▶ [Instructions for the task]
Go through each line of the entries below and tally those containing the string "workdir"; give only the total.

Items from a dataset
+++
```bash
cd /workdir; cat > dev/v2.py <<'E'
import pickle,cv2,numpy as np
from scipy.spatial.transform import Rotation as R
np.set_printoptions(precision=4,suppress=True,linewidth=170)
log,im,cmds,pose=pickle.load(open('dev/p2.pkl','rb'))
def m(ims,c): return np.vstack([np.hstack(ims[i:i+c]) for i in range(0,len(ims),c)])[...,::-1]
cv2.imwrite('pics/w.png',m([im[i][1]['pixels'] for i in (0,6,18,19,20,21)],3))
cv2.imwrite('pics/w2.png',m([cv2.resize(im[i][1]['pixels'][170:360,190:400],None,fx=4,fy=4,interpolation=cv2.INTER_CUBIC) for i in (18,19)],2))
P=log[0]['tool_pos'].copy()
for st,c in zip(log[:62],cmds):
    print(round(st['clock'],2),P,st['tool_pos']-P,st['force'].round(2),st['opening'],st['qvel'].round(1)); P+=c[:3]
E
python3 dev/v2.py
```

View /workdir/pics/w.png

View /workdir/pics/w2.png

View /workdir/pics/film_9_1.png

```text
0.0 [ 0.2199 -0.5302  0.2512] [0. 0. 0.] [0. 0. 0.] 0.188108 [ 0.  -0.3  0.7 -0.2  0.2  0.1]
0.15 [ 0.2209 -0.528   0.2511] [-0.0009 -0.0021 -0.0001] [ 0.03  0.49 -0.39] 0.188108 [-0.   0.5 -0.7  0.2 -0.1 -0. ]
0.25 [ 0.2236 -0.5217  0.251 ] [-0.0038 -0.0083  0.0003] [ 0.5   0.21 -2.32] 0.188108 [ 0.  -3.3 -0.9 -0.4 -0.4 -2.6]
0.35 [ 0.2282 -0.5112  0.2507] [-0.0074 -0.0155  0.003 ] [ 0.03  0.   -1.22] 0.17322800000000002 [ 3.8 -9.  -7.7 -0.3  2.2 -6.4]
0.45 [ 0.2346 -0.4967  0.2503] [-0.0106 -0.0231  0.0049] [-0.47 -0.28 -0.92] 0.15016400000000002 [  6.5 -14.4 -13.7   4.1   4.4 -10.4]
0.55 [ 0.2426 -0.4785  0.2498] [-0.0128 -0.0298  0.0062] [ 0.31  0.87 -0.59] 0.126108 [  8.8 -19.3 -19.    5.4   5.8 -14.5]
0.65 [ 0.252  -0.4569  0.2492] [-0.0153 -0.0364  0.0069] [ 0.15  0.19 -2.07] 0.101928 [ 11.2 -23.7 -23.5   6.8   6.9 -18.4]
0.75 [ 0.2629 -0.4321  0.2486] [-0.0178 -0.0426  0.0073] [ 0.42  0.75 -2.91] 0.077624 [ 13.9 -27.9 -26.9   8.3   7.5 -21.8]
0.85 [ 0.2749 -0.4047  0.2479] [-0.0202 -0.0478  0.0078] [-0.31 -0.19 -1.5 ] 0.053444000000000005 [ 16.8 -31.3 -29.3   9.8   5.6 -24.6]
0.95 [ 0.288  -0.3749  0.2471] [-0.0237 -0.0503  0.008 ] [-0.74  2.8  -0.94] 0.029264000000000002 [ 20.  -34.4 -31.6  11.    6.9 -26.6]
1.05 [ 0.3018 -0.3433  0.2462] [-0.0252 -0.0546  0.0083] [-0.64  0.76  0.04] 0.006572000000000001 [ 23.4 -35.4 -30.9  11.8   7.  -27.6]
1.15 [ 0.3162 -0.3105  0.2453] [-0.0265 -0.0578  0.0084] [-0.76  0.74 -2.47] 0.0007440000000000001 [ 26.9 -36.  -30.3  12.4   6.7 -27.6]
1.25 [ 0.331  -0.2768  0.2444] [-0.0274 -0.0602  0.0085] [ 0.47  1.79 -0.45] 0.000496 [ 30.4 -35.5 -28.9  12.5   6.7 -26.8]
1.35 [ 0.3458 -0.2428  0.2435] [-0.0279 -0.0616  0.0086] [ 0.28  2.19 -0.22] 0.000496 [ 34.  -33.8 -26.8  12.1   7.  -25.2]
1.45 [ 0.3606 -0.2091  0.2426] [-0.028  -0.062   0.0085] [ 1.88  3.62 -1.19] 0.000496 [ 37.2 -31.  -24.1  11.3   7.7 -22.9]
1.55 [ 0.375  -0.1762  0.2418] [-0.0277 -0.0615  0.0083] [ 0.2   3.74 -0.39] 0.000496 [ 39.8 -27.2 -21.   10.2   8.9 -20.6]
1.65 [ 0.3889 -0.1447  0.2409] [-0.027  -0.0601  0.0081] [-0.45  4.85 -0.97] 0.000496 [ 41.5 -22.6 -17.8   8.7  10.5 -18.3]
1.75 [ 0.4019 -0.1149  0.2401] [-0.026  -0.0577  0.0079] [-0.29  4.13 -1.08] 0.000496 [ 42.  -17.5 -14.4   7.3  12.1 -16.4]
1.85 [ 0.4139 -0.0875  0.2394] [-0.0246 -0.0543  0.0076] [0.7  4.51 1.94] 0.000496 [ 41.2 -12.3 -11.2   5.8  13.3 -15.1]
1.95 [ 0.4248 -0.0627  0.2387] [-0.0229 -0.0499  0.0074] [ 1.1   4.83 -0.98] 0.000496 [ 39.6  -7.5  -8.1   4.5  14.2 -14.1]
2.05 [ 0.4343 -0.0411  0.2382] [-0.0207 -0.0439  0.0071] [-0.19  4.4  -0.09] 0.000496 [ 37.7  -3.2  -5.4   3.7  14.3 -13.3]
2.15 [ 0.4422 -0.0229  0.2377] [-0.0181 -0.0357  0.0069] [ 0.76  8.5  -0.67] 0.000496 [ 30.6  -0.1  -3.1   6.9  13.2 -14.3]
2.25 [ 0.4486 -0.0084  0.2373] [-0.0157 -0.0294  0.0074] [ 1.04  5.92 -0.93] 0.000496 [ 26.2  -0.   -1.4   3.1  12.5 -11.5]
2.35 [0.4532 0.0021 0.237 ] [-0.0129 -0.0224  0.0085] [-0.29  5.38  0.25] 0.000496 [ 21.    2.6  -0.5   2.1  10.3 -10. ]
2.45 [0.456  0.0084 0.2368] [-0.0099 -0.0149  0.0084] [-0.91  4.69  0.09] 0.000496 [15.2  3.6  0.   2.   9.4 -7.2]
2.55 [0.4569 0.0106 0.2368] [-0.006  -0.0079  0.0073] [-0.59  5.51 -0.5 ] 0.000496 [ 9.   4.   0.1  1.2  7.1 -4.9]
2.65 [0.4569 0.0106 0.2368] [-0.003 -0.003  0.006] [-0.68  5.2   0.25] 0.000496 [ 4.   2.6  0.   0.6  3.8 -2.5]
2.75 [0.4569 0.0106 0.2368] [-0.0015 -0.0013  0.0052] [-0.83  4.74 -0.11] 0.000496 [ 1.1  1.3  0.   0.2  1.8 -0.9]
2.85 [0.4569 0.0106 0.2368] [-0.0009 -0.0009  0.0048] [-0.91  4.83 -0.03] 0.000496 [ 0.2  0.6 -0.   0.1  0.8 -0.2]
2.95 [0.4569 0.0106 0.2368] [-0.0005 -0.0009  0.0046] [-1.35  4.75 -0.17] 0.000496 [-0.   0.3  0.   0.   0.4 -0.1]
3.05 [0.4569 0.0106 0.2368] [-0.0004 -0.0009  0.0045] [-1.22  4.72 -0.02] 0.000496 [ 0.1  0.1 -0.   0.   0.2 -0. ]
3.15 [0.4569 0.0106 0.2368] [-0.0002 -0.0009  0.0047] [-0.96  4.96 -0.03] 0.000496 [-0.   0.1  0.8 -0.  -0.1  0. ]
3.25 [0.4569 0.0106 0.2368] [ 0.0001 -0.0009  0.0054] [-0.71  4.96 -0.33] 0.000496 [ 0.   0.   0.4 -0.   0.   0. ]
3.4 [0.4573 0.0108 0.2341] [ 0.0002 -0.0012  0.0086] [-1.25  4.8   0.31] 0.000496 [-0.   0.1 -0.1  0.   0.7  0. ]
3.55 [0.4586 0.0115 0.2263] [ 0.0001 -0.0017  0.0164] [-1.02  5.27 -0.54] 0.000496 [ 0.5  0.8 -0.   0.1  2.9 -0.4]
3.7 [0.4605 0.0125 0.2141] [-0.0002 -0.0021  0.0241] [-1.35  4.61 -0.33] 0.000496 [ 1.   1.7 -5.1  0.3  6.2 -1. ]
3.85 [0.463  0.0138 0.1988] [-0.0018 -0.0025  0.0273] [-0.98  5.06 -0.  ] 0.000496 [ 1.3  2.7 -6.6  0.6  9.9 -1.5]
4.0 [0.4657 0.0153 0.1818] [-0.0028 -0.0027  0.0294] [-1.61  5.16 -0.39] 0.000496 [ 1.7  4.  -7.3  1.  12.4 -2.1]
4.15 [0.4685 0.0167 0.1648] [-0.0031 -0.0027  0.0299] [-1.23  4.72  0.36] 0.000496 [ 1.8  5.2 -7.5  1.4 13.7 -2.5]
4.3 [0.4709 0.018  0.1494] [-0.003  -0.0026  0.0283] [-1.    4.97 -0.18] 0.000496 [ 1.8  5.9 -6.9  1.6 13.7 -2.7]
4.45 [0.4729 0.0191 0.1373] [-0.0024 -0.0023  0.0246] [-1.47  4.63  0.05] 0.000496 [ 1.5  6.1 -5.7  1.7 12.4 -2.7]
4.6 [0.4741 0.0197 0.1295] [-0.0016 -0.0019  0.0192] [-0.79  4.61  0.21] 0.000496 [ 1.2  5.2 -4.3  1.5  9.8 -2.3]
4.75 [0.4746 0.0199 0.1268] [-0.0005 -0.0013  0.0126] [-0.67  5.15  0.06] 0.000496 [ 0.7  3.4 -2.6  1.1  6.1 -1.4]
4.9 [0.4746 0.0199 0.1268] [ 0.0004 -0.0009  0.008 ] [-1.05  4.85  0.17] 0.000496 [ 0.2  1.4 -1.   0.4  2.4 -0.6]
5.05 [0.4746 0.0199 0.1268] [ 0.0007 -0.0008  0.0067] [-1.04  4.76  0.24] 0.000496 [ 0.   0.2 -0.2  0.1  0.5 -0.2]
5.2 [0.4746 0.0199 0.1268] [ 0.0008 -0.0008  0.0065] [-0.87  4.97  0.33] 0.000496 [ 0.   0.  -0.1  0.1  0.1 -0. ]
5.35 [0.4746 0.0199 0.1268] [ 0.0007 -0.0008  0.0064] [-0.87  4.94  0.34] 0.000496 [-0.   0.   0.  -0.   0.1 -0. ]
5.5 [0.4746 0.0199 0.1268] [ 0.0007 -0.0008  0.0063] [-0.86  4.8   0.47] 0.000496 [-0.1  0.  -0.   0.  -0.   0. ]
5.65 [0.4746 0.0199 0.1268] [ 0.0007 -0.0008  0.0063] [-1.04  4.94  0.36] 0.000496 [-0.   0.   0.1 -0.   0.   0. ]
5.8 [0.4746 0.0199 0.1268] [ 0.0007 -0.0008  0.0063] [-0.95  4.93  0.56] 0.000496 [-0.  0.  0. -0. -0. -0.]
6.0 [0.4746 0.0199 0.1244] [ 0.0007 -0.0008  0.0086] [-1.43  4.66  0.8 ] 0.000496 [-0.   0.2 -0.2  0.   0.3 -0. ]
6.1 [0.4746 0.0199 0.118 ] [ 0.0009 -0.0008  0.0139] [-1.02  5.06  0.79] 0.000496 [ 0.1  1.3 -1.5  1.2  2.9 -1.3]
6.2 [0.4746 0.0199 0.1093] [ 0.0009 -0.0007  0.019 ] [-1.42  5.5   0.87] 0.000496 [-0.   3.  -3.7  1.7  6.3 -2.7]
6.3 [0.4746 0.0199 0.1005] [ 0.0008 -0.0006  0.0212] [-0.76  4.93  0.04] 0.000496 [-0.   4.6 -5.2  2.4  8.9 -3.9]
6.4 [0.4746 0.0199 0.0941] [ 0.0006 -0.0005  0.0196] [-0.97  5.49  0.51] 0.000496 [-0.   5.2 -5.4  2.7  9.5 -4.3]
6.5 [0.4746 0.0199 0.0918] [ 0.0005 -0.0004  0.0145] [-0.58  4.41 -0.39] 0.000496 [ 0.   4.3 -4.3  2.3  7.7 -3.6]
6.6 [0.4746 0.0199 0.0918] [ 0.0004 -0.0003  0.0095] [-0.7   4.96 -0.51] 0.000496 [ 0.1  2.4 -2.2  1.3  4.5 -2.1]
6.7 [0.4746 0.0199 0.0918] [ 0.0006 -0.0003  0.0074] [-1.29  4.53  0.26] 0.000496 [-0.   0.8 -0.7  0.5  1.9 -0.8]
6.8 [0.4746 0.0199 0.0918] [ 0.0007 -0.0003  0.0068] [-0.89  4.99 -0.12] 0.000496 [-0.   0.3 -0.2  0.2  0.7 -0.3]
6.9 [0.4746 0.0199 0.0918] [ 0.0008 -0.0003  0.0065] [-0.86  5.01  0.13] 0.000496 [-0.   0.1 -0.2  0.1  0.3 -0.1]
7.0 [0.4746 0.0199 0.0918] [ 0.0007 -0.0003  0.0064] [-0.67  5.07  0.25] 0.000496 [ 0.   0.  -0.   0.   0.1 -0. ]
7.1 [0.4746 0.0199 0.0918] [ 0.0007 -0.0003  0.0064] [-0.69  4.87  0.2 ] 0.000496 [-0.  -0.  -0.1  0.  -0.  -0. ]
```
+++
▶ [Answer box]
4